Лидия Вакуловская - И снятся белые снега…
Заводилой и главным исполнителем церемониального обряда был все тот же Пепеу. Священнодействие совершалось на волейбольной площадке. Старики притащили каркасную нарту. Пепеу приволок на веревке упирающегося оленя. Церемония затянулась: сперва старики совещались, кому поручить почетное убиение оленя, потом оленя никак не могли подтащить к нартам — он лягался и бодался. Потом оказалось, что нож чересчур тупой и его надо было либо точить, либо искать другой. Пока посылали за ножом, пока снова подтаскивали к нартам оленя, пока кололи его, пока старики мазали себя и нарты кровью, что должно было способствовать счастливой жизни в будущем, пока Пепеу шептал заклинание, обращая лицо то на восток, то на запад (позже говорили, что никаких слов он при этом не произносил, а просто шевелил губами), — пока все это длилось, многие празднующие замерзли до того, что стали откровенно щелкать зубами. И, замерзнув, решили отмечать Молодого Оленя не по-старому, а по-новому и круто повернули к магазину, оставив на волейбольной площадке горстку перемазанных кровью стариков во главе с Пепеу.
Но на магазине висел замок. А какой же праздник, если магазин закрыт? Никакого бы праздника в Медвежьих Сопках не получилось, если б положение не спасла Гиуне.
Дело в том, что у Гиуне были ключи. Ключи от базы, где лежали все товары, все продукты и напитки. Правда, они принадлежали не Гиуне, а новому заведующему базой Иванову, который только-только принял базу и временно поселился у Гиуне, так как семья у нее малая, а дом большой. Но теперь хозяйкой ключей могла стать и Гиуне, потому что ключи лежали в ее доме, на кровати Иванова, под его подушкой, а Иванов вместе с Калянто, с Нутенеут, с фельдшером Павловым и его женой, продавщицей и завмагом, уехал в район.
Гиуне сбегала за ключами, склад открыли. Позже вспоминали, что как раз в ту минуту возле Гиуне очутился Пепеу с окровавленным лицом и руками, точно после страшной битвы. Пепеу с Гиуне принялись за дело: отпускали спирт и закуски (всем поровну и по второму разу не давали). Потом базу открывали вечером, утром и снова вечером.

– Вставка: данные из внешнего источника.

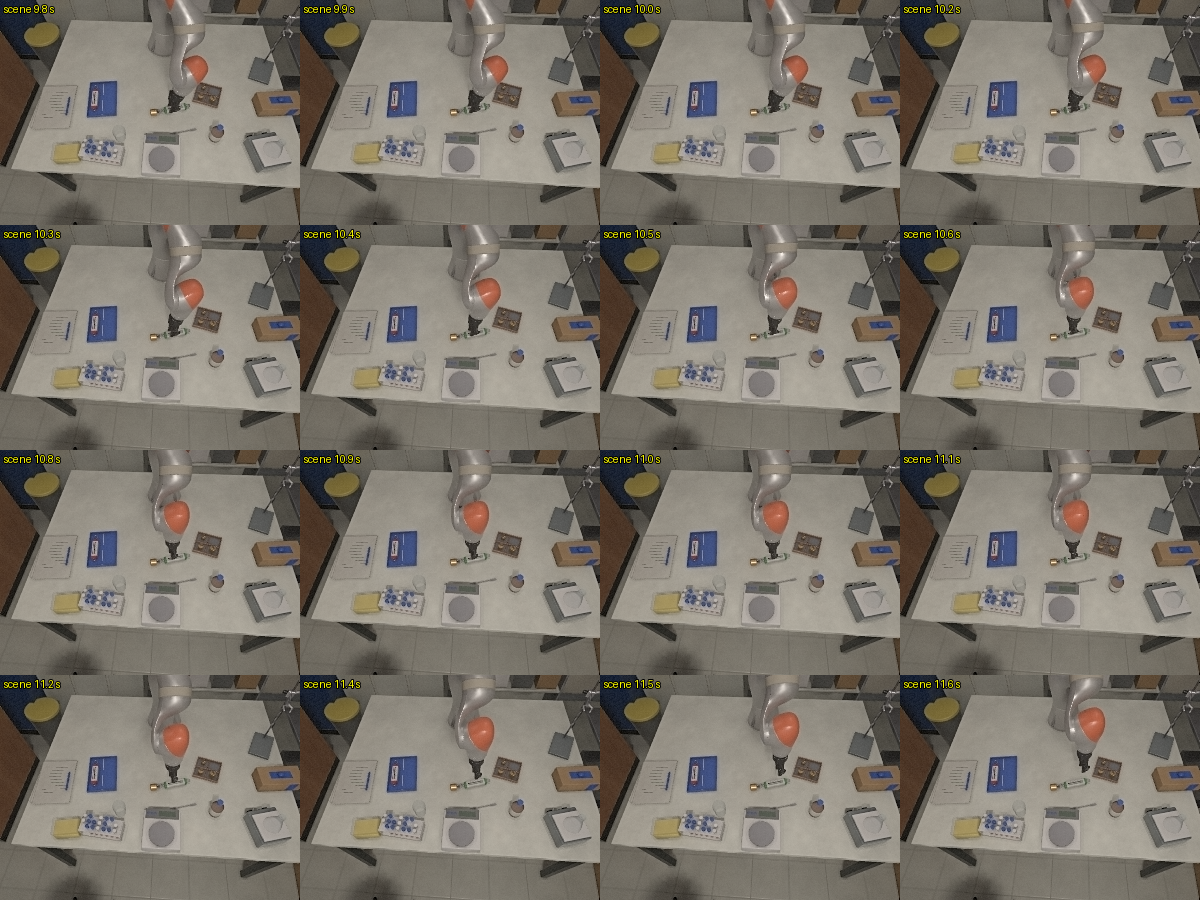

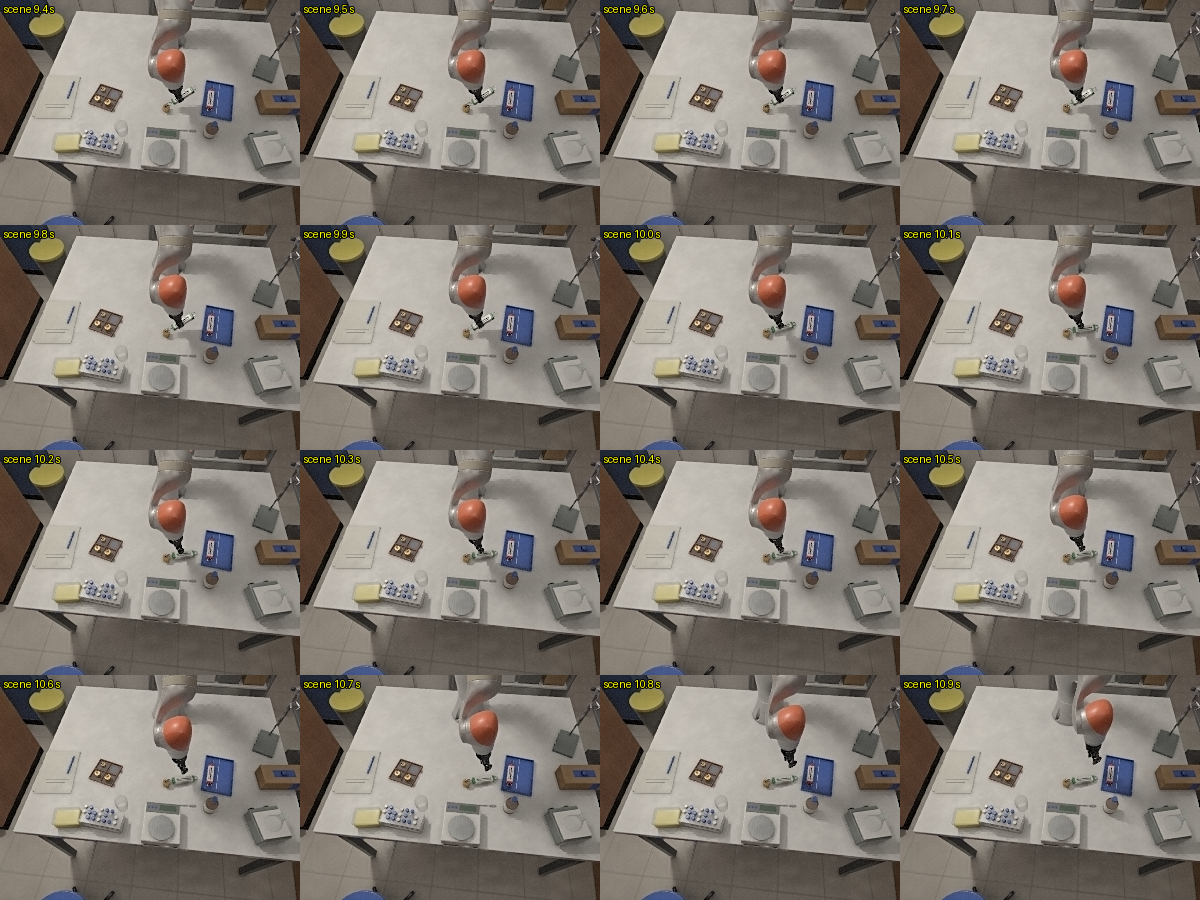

Когда руководство вернулось из района, веселье было в разгаре, и происходило это коллективное выпивание и закусывание не где попало, а в сельском клубе.
После праздника уже руководителям района пришлось ехать в село. Недостача на складе составила десять тысяч рублей. Гиуне вызвали в контору на беседу с Барыгиным. Но ее не очень-то винили: что возьмешь с неграмотной женщины? Виновата не Гиуне, а ее проклятое прошлое.
Винили Иванова — за ротозейство и безответственность. Дали выговор и предложили погасить растрату. По председатель Калянто рассудил иначе: «Растрату делал весь колхоз и колхоз должен отвечать», — сказал он и распорядился выдать из колхозной кассы десять тысяч Иванову наличными. Иванов внес деньги куда следует и поспешил убраться из села.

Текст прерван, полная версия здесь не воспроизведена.